I climbed out of the river and turned around to study the two domes. "They must be putting out tons of radiation. We're hundreds of feet underground. Plus, gold acts as a radiation shield. And yet there was still enough radiation to affect Rigoberta and Pacho in just two weeks."
The others edged away from the domes.
"It might not have killed them though." Graham glanced at Dr. Wu. "Didn't you say Rigoberta overexerted herself?"
The doc nodded. "I'm nearly certain she was sick prior to coming here."

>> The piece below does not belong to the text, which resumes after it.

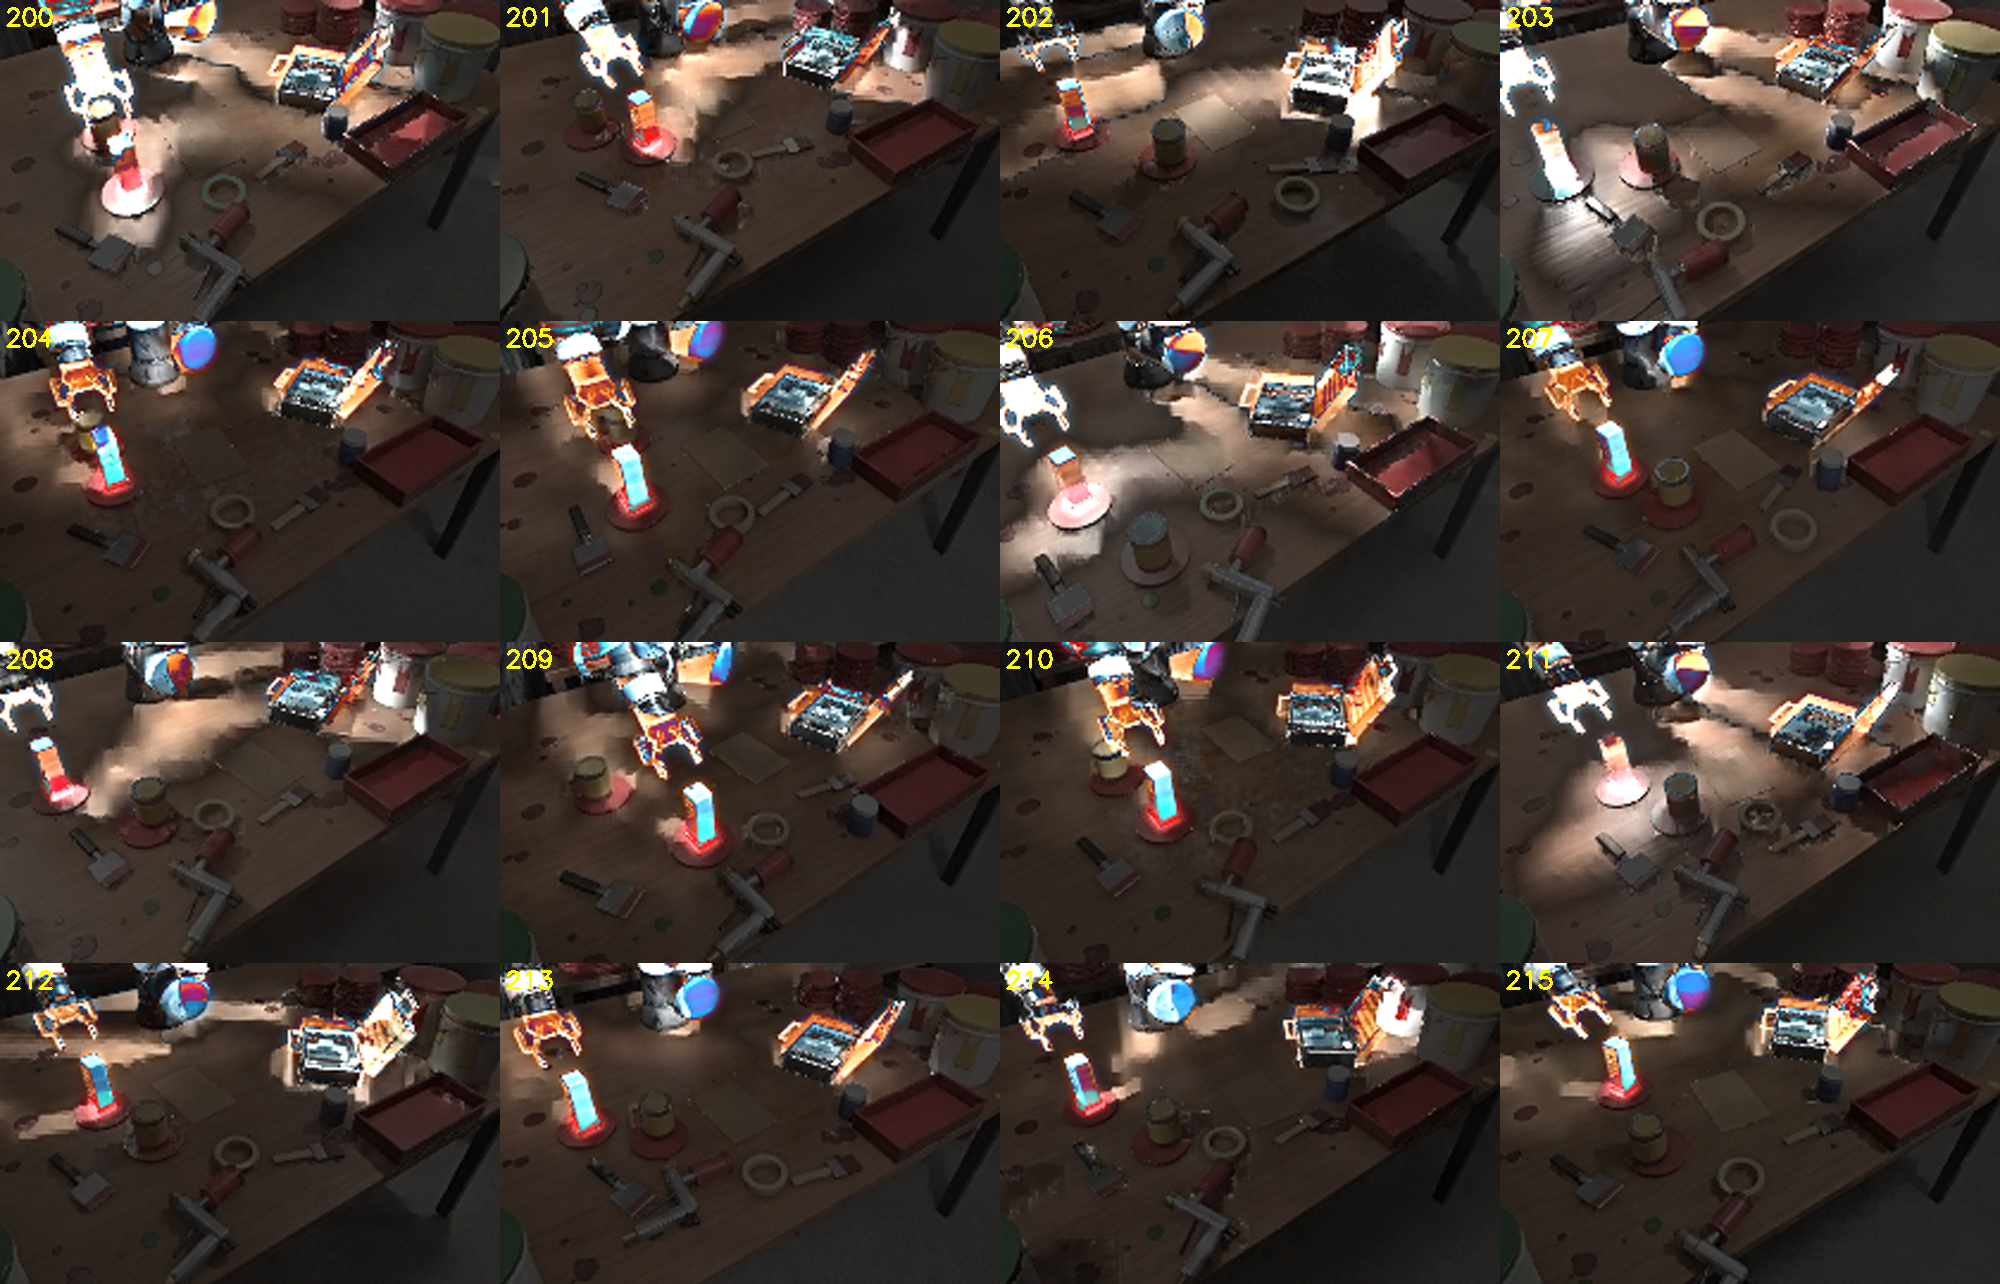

"There you go." Graham turned to face the rest of us. "Plus, it didn't kill the Xibalbans. They lived here long enough to build a small city."
"Yeah, but it could've introduced mutations into their population," I replied. "That would explain their unusual bones. That's probably how that strange cat — the nagual — came into existence too. Its ancestors started out as normal jaguars and evolved into something else."